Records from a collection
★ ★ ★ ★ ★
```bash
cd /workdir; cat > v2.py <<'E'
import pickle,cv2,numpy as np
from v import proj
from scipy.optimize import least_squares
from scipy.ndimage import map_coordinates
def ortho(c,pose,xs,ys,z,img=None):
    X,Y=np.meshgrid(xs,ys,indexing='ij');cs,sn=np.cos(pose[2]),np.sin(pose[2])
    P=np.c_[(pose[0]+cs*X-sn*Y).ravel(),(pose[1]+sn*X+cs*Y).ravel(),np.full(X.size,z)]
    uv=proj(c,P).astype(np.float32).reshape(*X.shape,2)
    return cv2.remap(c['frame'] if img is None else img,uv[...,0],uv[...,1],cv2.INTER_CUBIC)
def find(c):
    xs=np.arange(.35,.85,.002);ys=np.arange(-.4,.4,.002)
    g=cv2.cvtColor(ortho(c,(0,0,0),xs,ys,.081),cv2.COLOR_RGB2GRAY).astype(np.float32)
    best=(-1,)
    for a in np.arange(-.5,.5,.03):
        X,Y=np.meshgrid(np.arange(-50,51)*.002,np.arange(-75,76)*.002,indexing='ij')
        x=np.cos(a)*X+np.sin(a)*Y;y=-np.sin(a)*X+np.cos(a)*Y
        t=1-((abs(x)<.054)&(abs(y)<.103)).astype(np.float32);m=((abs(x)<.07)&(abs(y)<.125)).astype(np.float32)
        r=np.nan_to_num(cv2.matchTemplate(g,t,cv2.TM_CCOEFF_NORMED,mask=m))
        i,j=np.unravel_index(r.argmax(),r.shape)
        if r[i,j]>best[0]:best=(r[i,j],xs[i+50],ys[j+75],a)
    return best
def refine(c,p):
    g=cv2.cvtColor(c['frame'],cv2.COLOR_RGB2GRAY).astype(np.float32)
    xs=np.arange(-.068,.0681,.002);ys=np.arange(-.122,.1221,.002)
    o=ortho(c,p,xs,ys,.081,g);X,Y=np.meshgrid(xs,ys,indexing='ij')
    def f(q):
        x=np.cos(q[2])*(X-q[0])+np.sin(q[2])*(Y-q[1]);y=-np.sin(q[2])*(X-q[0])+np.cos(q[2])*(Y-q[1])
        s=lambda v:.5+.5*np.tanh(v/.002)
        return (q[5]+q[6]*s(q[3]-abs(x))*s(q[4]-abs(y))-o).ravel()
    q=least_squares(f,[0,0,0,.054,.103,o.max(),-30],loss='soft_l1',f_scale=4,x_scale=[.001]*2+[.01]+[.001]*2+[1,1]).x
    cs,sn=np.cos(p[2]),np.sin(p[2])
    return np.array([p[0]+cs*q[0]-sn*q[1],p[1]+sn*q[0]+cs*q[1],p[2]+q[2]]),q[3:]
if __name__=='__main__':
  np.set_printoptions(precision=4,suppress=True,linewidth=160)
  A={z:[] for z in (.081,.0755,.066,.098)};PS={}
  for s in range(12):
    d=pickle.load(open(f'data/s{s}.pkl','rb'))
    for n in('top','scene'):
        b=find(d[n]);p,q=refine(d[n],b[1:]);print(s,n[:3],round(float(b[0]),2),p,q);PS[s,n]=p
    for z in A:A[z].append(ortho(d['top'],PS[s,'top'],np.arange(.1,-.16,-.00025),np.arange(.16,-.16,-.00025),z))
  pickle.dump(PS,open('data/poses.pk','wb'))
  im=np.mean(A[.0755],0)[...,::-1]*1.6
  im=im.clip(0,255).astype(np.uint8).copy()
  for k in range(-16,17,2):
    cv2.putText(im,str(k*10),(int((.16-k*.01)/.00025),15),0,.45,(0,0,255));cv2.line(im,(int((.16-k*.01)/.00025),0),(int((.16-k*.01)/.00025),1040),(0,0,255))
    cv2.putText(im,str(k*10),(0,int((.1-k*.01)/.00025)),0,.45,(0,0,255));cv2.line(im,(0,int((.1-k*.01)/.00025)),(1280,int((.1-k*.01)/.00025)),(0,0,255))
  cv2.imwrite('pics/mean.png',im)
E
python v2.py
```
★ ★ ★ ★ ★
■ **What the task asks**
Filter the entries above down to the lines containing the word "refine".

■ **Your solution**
def refine(c,p):
        b=find(d[n]);p,q=refine(d[n],b[1:]);print(s,n[:3],round(float(b[0]),2),p,q);PS[s,n]=p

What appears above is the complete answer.